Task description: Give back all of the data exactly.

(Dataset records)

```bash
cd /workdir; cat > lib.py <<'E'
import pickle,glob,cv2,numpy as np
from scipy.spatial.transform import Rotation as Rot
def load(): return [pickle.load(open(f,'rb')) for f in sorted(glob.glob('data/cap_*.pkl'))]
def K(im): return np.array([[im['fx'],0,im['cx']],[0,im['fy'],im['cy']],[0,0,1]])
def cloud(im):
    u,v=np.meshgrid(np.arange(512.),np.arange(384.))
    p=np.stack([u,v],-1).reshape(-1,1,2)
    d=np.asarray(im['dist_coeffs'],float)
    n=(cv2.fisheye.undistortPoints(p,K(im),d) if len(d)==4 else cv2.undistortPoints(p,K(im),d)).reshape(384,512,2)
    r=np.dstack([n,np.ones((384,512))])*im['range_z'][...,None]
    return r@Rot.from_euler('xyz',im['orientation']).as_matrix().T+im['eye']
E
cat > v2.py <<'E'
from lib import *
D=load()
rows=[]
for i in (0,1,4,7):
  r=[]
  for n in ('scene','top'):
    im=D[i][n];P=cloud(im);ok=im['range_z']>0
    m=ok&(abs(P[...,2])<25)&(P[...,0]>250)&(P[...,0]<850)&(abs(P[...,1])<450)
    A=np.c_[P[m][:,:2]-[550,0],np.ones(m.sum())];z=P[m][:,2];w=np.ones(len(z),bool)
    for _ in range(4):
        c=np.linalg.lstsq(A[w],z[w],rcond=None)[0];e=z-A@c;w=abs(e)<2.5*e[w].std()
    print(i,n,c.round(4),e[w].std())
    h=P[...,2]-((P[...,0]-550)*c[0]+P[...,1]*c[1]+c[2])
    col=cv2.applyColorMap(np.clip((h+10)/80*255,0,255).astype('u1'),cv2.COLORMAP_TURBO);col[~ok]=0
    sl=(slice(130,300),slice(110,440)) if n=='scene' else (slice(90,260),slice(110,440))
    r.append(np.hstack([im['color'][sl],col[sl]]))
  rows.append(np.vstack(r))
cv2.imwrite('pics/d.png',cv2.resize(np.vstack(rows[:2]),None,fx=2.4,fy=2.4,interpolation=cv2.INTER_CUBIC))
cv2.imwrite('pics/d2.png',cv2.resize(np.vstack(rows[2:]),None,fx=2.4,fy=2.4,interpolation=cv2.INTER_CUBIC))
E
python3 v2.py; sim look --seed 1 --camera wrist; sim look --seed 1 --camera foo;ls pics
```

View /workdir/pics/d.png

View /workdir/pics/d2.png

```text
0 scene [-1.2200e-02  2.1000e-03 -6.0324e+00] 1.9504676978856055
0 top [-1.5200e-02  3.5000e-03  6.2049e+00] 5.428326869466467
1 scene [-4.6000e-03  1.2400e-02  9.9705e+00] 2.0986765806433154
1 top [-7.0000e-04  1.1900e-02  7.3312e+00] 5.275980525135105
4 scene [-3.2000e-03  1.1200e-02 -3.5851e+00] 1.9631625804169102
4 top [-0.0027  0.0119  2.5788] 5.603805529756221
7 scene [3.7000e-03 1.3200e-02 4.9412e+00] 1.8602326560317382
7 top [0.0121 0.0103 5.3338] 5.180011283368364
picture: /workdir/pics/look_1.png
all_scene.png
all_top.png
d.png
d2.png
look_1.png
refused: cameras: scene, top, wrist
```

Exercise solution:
```bash
cd /workdir; cat > lib.py <<'E'
import pickle,glob,cv2,numpy as np
from scipy.spatial.transform import Rotation as Rot
def load(): return [pickle.load(open(f,'rb')) for f in sorted(glob.glob('data/cap_*.pkl'))]
def K(im): return np.array([[im['fx'],0,im['cx']],[0,im['fy'],im['cy']],[0,0,1]])
def cloud(im):
    u,v=np.meshgrid(np.arange(512.),np.arange(384.))
    p=np.stack([u,v],-1).reshape(-1,1,2)
    d=np.asarray(im['dist_coeffs'],float)
    n=(cv2.fisheye.undistortPoints(p,K(im),d) if len(d)==4 else cv2.undistortPoints(p,K(im),d)).reshape(384,512,2)
    r=np.dstack([n,np.ones((384,512))])*im['range_z'][...,None]
    return r@Rot.from_euler('xyz',im['orientation']).as_matrix().T+im['eye']
E
cat > v2.py <<'E'
from lib import *
D=load()
rows=[]
for i in (0,1,4,7):
  r=[]
  for n in ('scene','top'):
    im=D[i][n];P=cloud(im);ok=im['range_z']>0
    m=ok&(abs(P[...,2])<25)&(P[...,0]>250)&(P[...,0]<850)&(abs(P[...,1])<450)
    A=np.c_[P[m][:,:2]-[550,0],np.ones(m.sum())];z=P[m][:,2];w=np.ones(len(z),bool)
    for _ in range(4):
        c=np.linalg.lstsq(A[w],z[w],rcond=None)[0];e=z-A@c;w=abs(e)<2.5*e[w].std()
    print(i,n,c.round(4),e[w].std())
    h=P[...,2]-((P[...,0]-550)*c[0]+P[...,1]*c[1]+c[2])
    col=cv2.applyColorMap(np.clip((h+10)/80*255,0,255).astype('u1'),cv2.COLORMAP_TURBO);col[~ok]=0
    sl=(slice(130,300),slice(110,440)) if n=='scene' else (slice(90,260),slice(110,440))
    r.append(np.hstack([im['color'][sl],col[sl]]))
  rows.append(np.vstack(r))
cv2.imwrite('pics/d.png',cv2.resize(np.vstack(rows[:2]),None,fx=2.4,fy=2.4,interpolation=cv2.INTER_CUBIC))
cv2.imwrite('pics/d2.png',cv2.resize(np.vstack(rows[2:]),None,fx=2.4,fy=2.4,interpolation=cv2.INTER_CUBIC))
E
python3 v2.py; sim look --seed 1 --camera wrist; sim look --seed 1 --camera foo;ls pics
```

View /workdir/pics/d.png

View /workdir/pics/d2.png

```text
0 scene [-1.2200e-02  2.1000e-03 -6.0324e+00] 1.9504676978856055
0 top [-1.5200e-02  3.5000e-03  6.2049e+00] 5.428326869466467
1 scene [-4.6000e-03  1.2400e-02  9.9705e+00] 2.0986765806433154
1 top [-7.0000e-04  1.1900e-02  7.3312e+00] 5.275980525135105
4 scene [-3.2000e-03  1.1200e-02 -3.5851e+00] 1.9631625804169102
4 top [-0.0027  0.0119  2.5788] 5.603805529756221
7 scene [3.7000e-03 1.3200e-02 4.9412e+00] 1.8602326560317382
7 top [0.0121 0.0103 5.3338] 5.180011283368364
picture: /workdir/pics/look_1.png
all_scene.png
all_top.png
d.png
d2.png
look_1.png
refused: cameras: scene, top, wrist
```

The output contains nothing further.